Kita sudah bilang identik, kita sudah penjara Bombong Edi!"
"Izin, Jenderal. Informasi ini datang dari
orang dalam. Dan mereka punya bukti yang cukup kuat," jawab sang jenderal,
berusaha menenangkan. "Apalagi dengan Ibrami Nasdi ikut bersuara, ini jadi
lebih sulit dibendung."
"Kita harus segera meredam ini!" perintah
atasan. "Perketat pengawasan. Awasi orang-orang yang vokal. Pastikan tidak
ada lagi yang berani bicara. Dan yang paling penting, ijazah itu harus tetap
aman."
Di sebuah ruangan tertutup, Widakdos menerima
laporan tentang wawancara itu. Wajahnya tetap tenang, namun jemarinya mengepal
erat. "Deni... bocor," gumamnya pelan. Ia tidak menyangka Deni akan
berani buka suara. Janji yang tak ditepati itu, kini kembali menghantam mereka
seperti bumerang.
Ia teringat kembali pada hari-hari di Pasar
Premedia, pada wajah Profesor Kertas dan Doktor Stempel. Sebuah rahasia yang ia
kira terkubur dalam-dalam, kini kembali menyeruak ke permukaan. Ia tahu,
langkah selanjutnya haruslah memadamkan api ini sebelum melahap semuanya. Dan
ia akan melakukan apa pun yang diperlukan.
Sementara itu, di tengah hiruk pikuk Jakarta, Recky
merasakan angin berbalik.

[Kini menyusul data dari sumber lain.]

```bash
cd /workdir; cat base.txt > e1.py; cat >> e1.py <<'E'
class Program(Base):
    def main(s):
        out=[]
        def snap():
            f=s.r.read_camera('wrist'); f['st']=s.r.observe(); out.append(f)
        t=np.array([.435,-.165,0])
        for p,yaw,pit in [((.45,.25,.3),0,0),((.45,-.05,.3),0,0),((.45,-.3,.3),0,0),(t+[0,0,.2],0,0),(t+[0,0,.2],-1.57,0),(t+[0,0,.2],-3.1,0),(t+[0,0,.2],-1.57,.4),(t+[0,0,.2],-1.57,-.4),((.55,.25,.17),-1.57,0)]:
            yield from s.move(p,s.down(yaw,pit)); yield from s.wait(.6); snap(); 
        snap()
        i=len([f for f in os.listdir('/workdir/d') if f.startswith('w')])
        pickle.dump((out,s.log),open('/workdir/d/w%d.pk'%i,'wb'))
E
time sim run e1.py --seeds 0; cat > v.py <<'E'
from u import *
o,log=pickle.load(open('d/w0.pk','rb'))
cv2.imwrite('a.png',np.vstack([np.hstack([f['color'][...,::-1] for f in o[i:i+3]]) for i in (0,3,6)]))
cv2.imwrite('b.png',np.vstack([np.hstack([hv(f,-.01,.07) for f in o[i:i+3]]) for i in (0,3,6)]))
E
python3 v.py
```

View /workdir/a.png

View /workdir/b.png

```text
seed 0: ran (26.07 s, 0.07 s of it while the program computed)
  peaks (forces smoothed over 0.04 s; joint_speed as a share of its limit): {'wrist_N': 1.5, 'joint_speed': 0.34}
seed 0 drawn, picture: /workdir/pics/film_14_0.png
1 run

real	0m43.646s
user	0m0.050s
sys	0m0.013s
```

Badai telah dimulai. Ia telah mengambil langkah
pertama. Kini, ia hanya bisa berharap bahwa kekuatan kebenaran akan cukup kuat
untuk menghadapi badai yang akan datang. Ia tahu bahwa ia telah menjadi target.
Tetapi ia juga tahu bahwa ia tidak sendirian.
Catatan:
Bab ini fokus pada efek viral dari tulisan Recky
dan bagaimana ia mendapatkan platform yang lebih besar melalui Ibrami Nasdi.
Ini juga menyoroti peningkatan tekanan dan ancaman yang diterima Recky, serta
reaksi panik dari pihak Istana dan kepolisian. Pengakuan Deni di forum publik
semakin mengintensifkan konflik. Bab ini menggarisbawahi "perang
informasi" dan risiko yang dihadapi oleh mereka yang berani berbicara.